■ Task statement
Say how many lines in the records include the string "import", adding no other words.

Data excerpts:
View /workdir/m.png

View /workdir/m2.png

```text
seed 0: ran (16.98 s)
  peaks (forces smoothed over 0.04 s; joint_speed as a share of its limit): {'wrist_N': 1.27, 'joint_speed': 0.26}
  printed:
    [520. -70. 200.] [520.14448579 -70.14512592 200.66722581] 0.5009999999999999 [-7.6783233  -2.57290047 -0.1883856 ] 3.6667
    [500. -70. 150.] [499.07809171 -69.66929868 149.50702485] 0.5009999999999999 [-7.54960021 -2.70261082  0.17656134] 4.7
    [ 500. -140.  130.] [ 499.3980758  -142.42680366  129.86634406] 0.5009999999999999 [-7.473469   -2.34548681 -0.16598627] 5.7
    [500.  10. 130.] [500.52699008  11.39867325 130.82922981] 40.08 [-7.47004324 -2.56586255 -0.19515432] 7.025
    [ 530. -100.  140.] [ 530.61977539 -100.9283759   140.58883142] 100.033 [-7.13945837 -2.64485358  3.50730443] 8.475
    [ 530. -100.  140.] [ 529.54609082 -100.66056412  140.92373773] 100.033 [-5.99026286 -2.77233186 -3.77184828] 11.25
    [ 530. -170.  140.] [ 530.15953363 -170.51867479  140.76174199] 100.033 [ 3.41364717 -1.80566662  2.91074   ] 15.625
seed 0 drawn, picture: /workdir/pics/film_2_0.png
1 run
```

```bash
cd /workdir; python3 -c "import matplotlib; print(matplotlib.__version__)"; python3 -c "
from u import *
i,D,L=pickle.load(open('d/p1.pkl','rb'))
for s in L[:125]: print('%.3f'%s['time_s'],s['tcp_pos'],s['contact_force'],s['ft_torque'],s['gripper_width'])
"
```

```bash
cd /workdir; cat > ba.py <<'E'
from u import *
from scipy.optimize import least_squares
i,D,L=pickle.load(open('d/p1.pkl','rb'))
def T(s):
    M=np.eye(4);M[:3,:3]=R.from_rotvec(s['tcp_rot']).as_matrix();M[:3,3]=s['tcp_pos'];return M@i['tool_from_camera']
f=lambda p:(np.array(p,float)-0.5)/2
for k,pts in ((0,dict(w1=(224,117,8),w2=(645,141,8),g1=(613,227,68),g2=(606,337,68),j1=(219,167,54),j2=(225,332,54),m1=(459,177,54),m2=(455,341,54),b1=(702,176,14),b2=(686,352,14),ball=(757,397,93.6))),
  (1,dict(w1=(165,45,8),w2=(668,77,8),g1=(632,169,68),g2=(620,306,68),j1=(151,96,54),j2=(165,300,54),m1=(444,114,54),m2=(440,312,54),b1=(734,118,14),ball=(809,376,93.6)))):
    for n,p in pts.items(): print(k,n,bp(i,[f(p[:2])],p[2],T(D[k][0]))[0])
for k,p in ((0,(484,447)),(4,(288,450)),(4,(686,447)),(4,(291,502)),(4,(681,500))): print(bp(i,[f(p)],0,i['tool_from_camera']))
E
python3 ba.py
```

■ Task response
4